富山生まれ、神戸育ち。大阪府大(機械工学)卒。京大院(エネルギー科学)を半年で休学し、世界を放浪。道中に訪れた全ての国で大きな問題となりつつあった「ごみの自然界流出問題」の解決を目指し、2011年に株式会社ピリカを創業。ピリカはアイヌ語で「美しい」を意味する。世界中から2億個のごみを回収したごみ拾い促進プラットフォーム「ピリカ」、画像解析による広範囲のポイ捨て状況調査サービス「タカノメ」や、マイクロプラスチック調査サービス「アルバトロス」等の新規製品を生み出し、全てを事業化。ごみの自然界流出問題の根本解決に取り組む。2021年に環境スタートアップ大臣賞を受賞、2022年にMIT Technology Review Innovators Under 35 Japanに選出。


小嶌 不二夫さん おはようございます、ピリカです。

僕たちは、ごみの自然界流出という問題に取り組んでいるスタートアップです。

10年前、僕は大学院を休学して世界を旅していました。

その途中に、この問題が世界中にあることを知り、是非解決したいと思って、帰国して研究を始めたのが創業のきっかけです。

京大発、ごみの自然界流出課題に取り組むベンチャー

ピリカは、実は、ICCサミットの会場の近くにある、京都大学の研究室から始まった会社です。

休学中は、学費は払わなくて良いのですが、電気代と研究設備はしっかり使っていたので、半年ほどして見つかって怒られ、大学院を中退して東京に引っ越し、創業したのがピリカです。

それから10年以上、色々なサービスや事業を通じて、この問題の解決に取り組んできました。

たかがごみではないか、と言われますが、すごく広い範囲に影響があります。

生態系、産業、人体への影響も懸念されています。

令和元年度海洋ごみ調査の結果について(環境庁)

広範囲に流出するマイクロプラスチック

特に、直径5mm以下のマイクロプラスチックと呼ばれる、小さなプラスチックの粒がありますが、最近では人間の血液からも見つかっており、東京湾でイワシを獲るとその8割に含まれているので、皆さんも食べたことがあると思います。

気づいて! 海の緊急事態(WWF)

プラスチックごみのなにが問題なの?(国民生活センター)

【専門家の解説】マイクロプラスチック汚染、海や環境、健康影響についてわかってきたこととは?(グリーンピース)

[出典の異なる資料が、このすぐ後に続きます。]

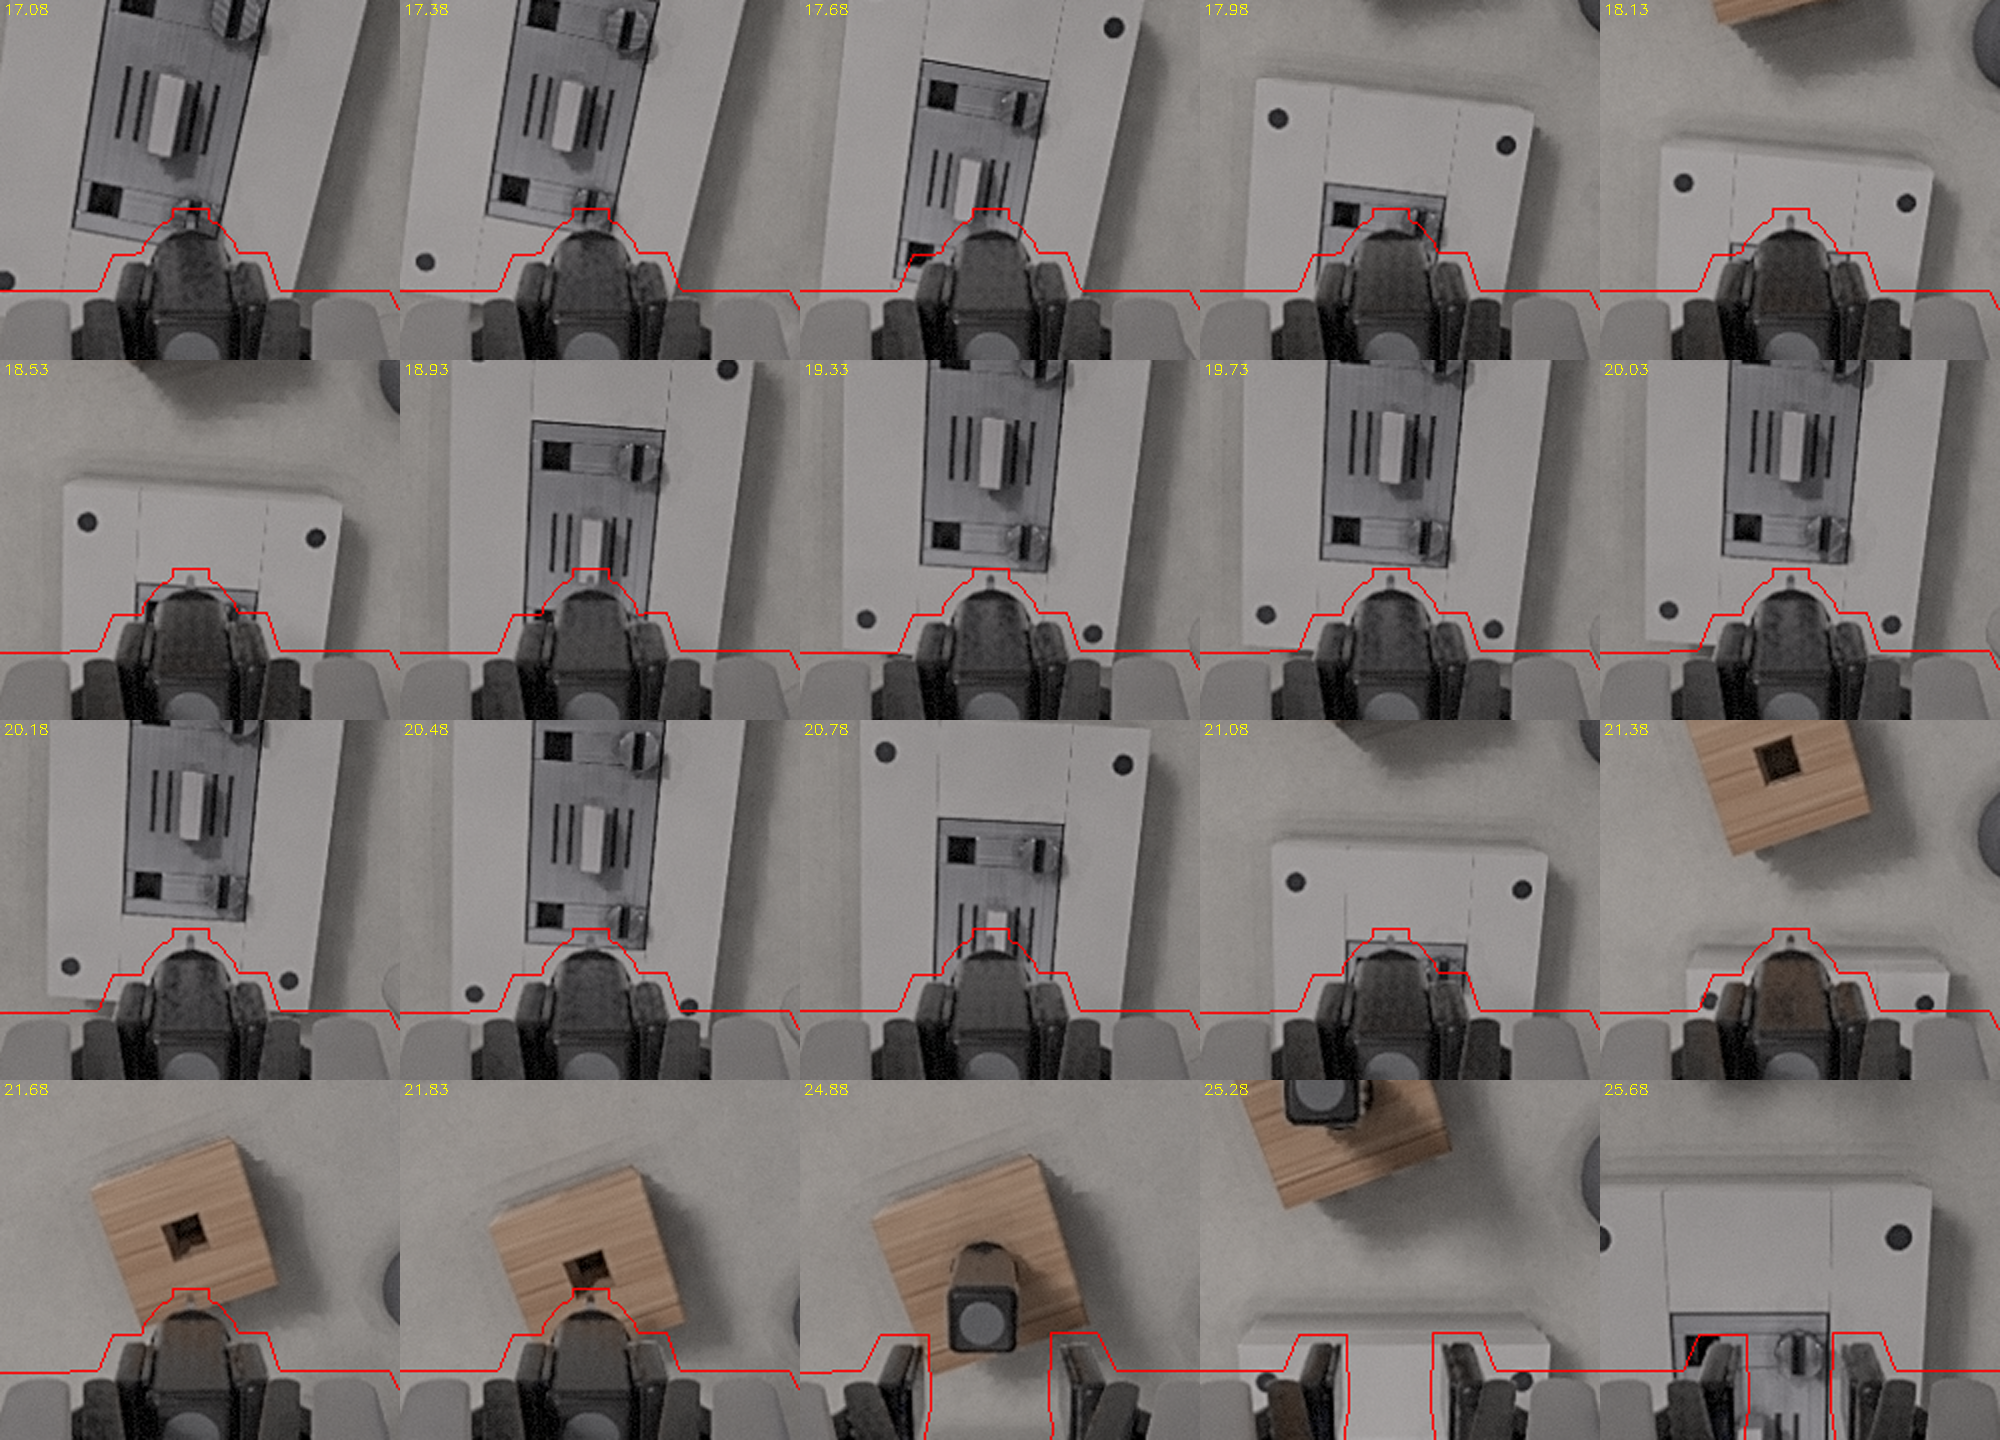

これを何とかしていかなければいけないのですが、対策を取ろうにも、もともとどんな製品だったのか、どこから漏れ出しているのかが、実は分からないのです。

ですから、対策の取りようがないという問題があるのです。

なぜかというと、まず、調査手法に問題があったのです。

今までの調査は、船で網を引いて、網の中に入ったプラスチックを調べるという、漁業みたいな調査でした。

でも、船を使おうとすると、非常に価格が高いのです。

また、船が入れないような水路や浅い川があります。

流出源をたどるには、それらも調査をする必要がありますが、そもそも調査ができないという状態でした。

国連も採用する世界最大級の調査方法を開発

ですから、安くて、どこでも使える調査方法を作りたいと思いました。

金型など1から作るととんでもないコストになってしまうので、Amazonや楽天で既製品を買って、3Dプリンタで接合部分のみ作り、コストをかけずに調査装置を作りました。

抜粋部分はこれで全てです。